[CRITIQUE] The Morning Show (Saison 1) – L’excellente série #MeToo d’Apple TV+

En tant que l’une des premières séries à avoir été diffusées sur le service de streaming d’Apple, Apple TV +, The Morning Show était chargée de communiquer la puissance de l’entreprise sur un marché extrêmement surpeuplé. Bien sûr, le titan de la technologie avait également See avec Jason Momoa sur le pont pour faire ses débuts, mais The Morning Show était la série avec les stars les plus éclatantes et l’intrigue la plus provocante.
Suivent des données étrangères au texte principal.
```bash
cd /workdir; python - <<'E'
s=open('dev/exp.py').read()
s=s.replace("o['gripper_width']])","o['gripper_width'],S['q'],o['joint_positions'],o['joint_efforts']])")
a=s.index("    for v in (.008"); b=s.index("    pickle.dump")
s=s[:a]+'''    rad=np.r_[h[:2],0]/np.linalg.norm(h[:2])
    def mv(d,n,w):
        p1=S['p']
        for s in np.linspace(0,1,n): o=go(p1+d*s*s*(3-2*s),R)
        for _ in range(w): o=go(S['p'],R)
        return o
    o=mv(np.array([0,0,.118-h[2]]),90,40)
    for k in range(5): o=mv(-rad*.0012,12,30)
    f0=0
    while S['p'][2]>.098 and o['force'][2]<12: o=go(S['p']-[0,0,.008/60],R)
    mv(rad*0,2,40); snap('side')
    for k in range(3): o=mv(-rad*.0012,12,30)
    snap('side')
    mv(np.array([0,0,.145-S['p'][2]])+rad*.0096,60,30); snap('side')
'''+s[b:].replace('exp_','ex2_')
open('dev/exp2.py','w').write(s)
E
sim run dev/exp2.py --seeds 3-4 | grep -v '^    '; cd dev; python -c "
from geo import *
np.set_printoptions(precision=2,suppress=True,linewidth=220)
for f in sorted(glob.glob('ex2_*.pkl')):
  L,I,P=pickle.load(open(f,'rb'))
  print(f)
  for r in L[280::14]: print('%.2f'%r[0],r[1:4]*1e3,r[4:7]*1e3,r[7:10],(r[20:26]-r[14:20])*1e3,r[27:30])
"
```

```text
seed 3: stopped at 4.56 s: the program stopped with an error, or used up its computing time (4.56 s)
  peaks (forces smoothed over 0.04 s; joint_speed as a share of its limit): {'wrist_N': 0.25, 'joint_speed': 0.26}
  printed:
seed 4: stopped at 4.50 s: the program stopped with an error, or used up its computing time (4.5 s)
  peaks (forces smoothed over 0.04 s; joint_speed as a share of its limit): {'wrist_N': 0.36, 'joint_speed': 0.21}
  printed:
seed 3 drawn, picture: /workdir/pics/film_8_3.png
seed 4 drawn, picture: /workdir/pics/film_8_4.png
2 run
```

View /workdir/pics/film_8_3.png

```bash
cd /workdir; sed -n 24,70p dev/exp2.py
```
En tant que tel, tous les yeux étaient rivés dessus. 

Suite aux retombées d’un programme en plein essor de «journal du petit-déjeuner» après l’un de ses principaux co-présentateurs, Mitch Kessler de Steve Carell (The Office, 40 toujours puceaux), est accusé d’inconduite sexuelle, The Morning Show propose une enquête perspicace et complexe sur la dynamique de pouvoir bouillante qui se manifeste dans l’industrie des médias et permet à de telles actions odieuses de se produire maintes et maintes fois. Au sommet de cette analyse se trouve Alex Levy de Jennifer Aniston (Friends, Comment tuer son boss ?), l’ancienne partenaire à l’antenne de Mitch qui risquait d’être congédiée avant que cette « bombe » ne se déchaîne. Maintenant, puisque la marque « Morning Show » ne peut plus résister à la mauvaise publicité (surtout en supprimant le visage féminin de la franchise), Levy doit servir de star singulière à l’émission et contrer les critiques continuelles qu’elle subit de la société en général. Qui connaissait le comportement inconvenant de Mitch ? Que savaient-ils ? En tant que son associé de longue date, Alex était-elle complice ?
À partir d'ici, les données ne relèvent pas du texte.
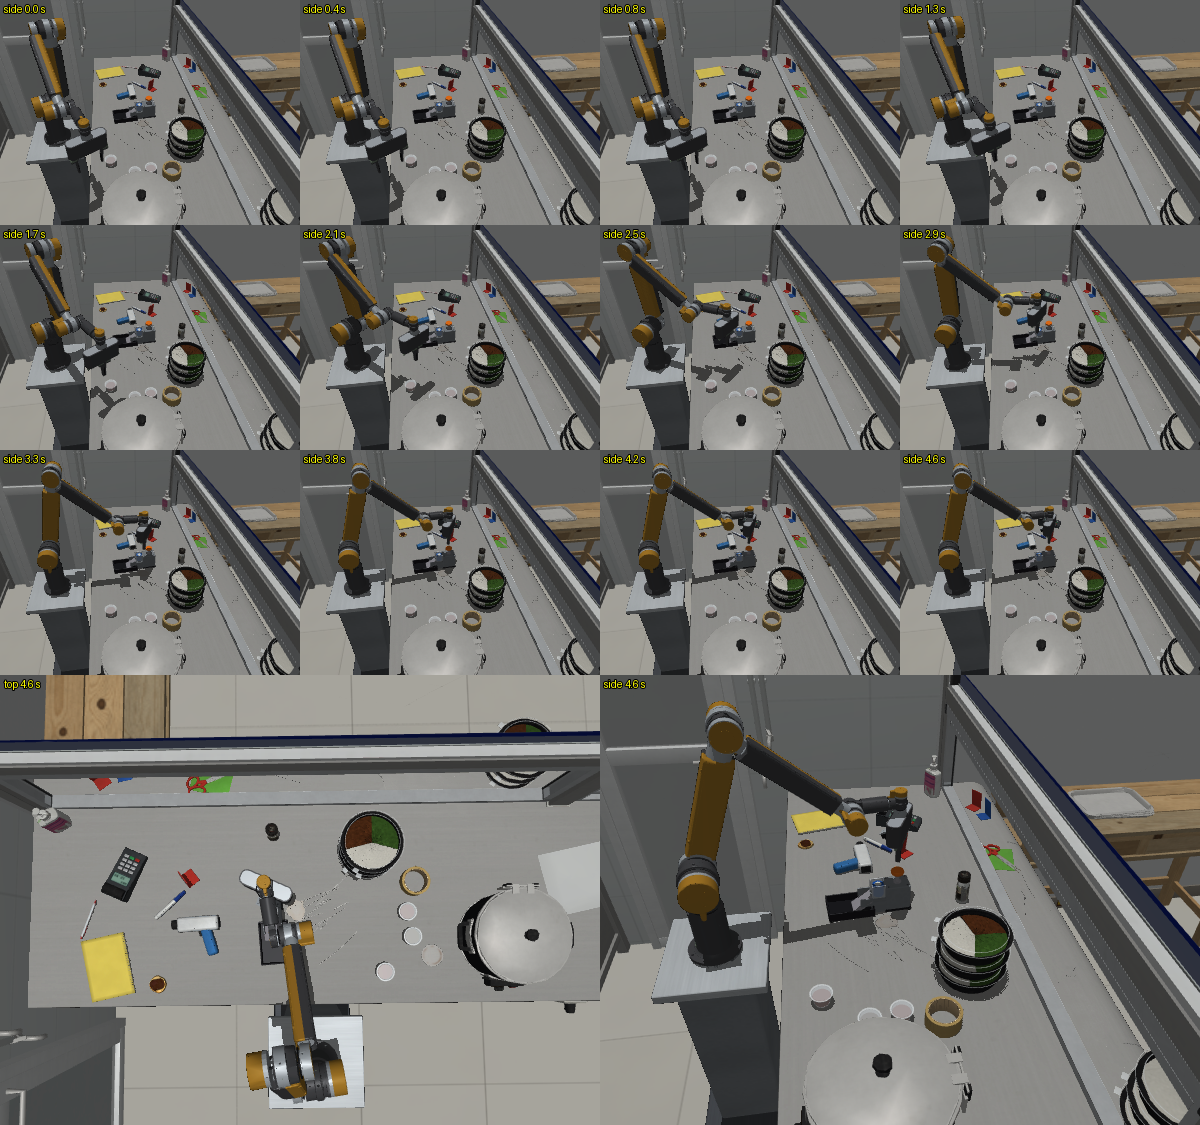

Pour rendre les choses encore plus compliquées, UBA (le réseau qui diffuse « The Morning Show ») commence à s’effondrer sur un journaliste de terrain débrouillard qui grimpe les échelons du nom de Bradley Jackson (interprété par Reese Witherspoon, de Big Little Lies et Wild), qui se targue d’équilibrer « les deux côtés » dans sa couverture des nouvelles et qui vient s’opposer à Levy au sujet de son audace. Avec Cory Ellison, directeur complice mais charismatique de la chaîne interprété par Billy Crudup (Watchmen, 20th Century Women), Jackson défie le contrôle d’Alex dans l’entreprise alors que les deux tentent de planifier une nouvelle voie pour le programme autrefois prospère après le départ de Mitch.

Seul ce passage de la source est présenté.